Thursday, April 14, 2011

Visa, American Express Nudge PayPal with P2P Payment Service

Credit card network giants, Visa and American Express, recently made back-to-back announcements of new person-to-person services that they are introducing as a way to enable individuals the chance to pay one another directly without the use of cash or checks. Through these person-to-person payment services, both Visa and American Express are taking aim at PayPal Inc., which dominates the person-to-person space.
Consumers using Visa's service can send funds directly from their bank account to another person's Visa account by simply entering the recipient's 16-digit Visa, email address or mobile phone number. Once sent, the payment would show up in the account linked to the recipients' credit card, debit card or prepaid card or the recipient would receive a notice to OK the transfer.

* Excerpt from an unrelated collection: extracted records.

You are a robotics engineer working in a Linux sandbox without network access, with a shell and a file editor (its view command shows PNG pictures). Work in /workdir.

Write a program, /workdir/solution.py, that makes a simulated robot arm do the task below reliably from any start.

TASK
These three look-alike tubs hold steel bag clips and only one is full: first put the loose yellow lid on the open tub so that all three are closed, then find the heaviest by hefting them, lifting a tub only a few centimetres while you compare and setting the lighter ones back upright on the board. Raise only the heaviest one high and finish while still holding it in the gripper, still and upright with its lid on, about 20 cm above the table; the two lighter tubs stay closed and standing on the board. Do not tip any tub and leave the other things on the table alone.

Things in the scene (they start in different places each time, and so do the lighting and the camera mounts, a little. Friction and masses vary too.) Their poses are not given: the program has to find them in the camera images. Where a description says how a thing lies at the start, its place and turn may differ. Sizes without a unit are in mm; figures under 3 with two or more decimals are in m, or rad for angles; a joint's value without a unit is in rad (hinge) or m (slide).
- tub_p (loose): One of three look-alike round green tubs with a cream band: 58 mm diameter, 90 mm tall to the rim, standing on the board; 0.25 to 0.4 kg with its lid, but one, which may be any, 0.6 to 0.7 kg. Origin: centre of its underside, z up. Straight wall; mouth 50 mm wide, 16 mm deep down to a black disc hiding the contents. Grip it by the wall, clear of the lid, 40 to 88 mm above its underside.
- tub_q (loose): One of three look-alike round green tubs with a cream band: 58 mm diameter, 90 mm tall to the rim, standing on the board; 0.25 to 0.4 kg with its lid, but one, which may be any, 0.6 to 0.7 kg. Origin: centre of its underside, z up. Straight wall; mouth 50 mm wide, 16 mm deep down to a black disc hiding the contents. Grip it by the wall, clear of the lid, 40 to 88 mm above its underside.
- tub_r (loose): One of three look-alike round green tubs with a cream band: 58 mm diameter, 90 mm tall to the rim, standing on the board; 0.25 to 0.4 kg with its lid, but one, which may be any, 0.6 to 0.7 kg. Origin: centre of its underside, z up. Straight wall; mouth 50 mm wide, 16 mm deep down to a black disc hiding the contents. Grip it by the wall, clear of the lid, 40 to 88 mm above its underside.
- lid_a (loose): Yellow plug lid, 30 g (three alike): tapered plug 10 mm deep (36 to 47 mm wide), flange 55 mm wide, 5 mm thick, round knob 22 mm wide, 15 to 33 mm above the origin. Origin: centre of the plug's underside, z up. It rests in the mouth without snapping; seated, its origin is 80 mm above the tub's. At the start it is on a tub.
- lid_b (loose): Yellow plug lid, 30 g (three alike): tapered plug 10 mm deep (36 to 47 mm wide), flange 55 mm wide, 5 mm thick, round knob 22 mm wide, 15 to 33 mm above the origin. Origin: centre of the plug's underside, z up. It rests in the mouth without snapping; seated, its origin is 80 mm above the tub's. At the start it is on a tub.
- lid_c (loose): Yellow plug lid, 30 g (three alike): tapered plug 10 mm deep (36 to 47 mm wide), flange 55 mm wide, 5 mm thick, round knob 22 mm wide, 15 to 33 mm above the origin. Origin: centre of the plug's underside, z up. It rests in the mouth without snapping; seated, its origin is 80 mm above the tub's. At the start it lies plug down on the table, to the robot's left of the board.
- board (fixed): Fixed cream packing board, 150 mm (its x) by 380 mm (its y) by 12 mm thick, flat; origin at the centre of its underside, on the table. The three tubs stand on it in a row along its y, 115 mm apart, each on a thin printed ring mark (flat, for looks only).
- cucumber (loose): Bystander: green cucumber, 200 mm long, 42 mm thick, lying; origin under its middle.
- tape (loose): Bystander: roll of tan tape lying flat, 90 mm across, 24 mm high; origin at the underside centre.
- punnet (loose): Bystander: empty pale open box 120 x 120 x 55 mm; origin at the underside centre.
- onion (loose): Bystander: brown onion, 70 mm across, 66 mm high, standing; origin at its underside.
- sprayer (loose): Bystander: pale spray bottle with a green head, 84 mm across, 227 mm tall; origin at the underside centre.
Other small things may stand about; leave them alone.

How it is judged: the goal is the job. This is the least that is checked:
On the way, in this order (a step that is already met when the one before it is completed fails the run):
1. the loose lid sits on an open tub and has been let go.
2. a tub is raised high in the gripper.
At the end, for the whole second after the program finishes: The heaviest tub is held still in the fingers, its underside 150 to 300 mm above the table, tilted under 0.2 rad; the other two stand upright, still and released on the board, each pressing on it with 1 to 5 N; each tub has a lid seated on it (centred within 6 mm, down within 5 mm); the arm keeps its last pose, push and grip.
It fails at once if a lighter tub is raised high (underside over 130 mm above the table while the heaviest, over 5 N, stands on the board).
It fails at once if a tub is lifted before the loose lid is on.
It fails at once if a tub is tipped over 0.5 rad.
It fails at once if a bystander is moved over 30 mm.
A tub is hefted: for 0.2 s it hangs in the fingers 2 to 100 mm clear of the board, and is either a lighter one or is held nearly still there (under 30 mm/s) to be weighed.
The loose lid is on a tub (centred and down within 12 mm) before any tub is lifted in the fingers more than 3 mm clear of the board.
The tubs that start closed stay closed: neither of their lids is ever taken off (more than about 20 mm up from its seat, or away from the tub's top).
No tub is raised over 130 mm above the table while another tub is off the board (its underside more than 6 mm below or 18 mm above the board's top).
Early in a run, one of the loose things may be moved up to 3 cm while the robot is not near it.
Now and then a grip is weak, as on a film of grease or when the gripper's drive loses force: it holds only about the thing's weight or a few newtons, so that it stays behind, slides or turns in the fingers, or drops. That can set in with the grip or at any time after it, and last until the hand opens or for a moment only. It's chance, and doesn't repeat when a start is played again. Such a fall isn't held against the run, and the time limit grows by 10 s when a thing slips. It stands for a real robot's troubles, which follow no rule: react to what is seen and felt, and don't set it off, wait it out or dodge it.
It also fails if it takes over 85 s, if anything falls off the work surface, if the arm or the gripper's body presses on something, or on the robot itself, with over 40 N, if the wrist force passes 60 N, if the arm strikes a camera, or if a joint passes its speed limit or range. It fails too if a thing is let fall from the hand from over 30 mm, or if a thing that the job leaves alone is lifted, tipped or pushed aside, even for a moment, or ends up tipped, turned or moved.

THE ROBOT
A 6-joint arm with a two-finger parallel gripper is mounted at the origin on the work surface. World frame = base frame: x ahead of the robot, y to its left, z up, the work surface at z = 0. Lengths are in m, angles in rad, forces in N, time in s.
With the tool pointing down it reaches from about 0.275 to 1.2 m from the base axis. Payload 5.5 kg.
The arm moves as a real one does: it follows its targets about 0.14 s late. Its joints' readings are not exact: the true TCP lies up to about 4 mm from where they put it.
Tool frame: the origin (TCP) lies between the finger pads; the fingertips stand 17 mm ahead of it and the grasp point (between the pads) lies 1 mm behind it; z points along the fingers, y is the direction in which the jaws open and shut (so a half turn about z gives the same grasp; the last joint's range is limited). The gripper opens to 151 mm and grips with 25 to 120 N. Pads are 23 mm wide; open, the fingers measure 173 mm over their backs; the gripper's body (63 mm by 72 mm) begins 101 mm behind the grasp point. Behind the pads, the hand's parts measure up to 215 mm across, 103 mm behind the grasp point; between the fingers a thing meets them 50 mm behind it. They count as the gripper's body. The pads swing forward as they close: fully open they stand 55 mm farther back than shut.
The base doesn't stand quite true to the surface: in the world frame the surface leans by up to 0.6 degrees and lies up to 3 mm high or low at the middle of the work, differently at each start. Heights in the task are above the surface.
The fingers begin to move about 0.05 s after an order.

The service, which eliminates the inefficiencies of cash and check payments between individuals, could be used in a number of ways, such as ensuring a child away at college has money on a prepaid Visa or to pay back a friend that charged an item on his Visa credit card. Visa said the service will be available by the second half of 2011 in the US. The new Visa personal payments service was made possible through technical enhancements to VisaNet, Visa's global payments backend processing network, and through changes to allow the system to accept incoming funds.

As part of the announcement, two financial companies that provide technology to banks, CashEdge and Fiserv, now will have access to VisaNet in order to operate the service on behalf of Visa. Fiserv, which is behind ZashPay, and CashEdge, which has a service called Popmoney, uses the technology that makes email or mobile person-to-person non-cash exchanges possible.

Fiserv says more than 700 financial institutions have signed up for ZashPay, and the service is already live at 500 banks and credit unions. CashEdge's Popmoney is available at more than 170 US financial institutions. Both providers currently allow users to send money from their bank account to a recipient's account as long as they have the account number as well as either the recipient's email or mobile phone number. With the Visa partnership, customers also will have the option to direct funds to their eligible Visa-branded card too. Account holders of these two services will be able to send money to any Visa cardholder, even if they themselves are not Visa account holders.

American Express followed in Visa's footsteps about two weeks later and announced a digital payment and commerce platform called Serve. Through this service, consumers can make purchases and person-to-person payments online via mobile phones and at merchants that accept American Express cards. Consumers will receive a Serve general purpose prepaid card, which they can fund through bank accounts, credit or debit cards to buy items online, pay other Serve accounts or get cash from ATM.

Serve came to be because American Express integrated its technology with the Revolution Money format, which it acquired in 2010 for about $300 million. Serve can be accessed from a new application for iPhones and Android devices, as well as through Facebook. Serve charges 2.9% plus 30 cents if you use a credit card to fund the account, but Serve is waiving the credit card funding charge for the first six months. Cash, debit card and bank transfers are free.

Some recent startups like Venmo and Square are gaining in popularity too. Venmo allows users with a text-enabled US cell phone to send IOUs to friends. There are no processing fees or costs for individuals since Venmo makes its money from businesses like cafes and restaurants that use the product to collect payment. Square enables anyone to accept credit card payments.

Square offers a free credit card reader to users that plugs into an iPhone or Android phone or iPad, enabling users to swipe the magnetic strip in exchange for 2.75% of the transaction. Square reports that it is processing about $1 million in payments per day and up to 100,000 new users are signing up every month, showing that there is a growing market in the US for personal payments. However, the market for person-to-person payments in the US has long been dominated by online payment company, PayPal, which has more than 94 million registered accounts active within the last year on a worldwide basis.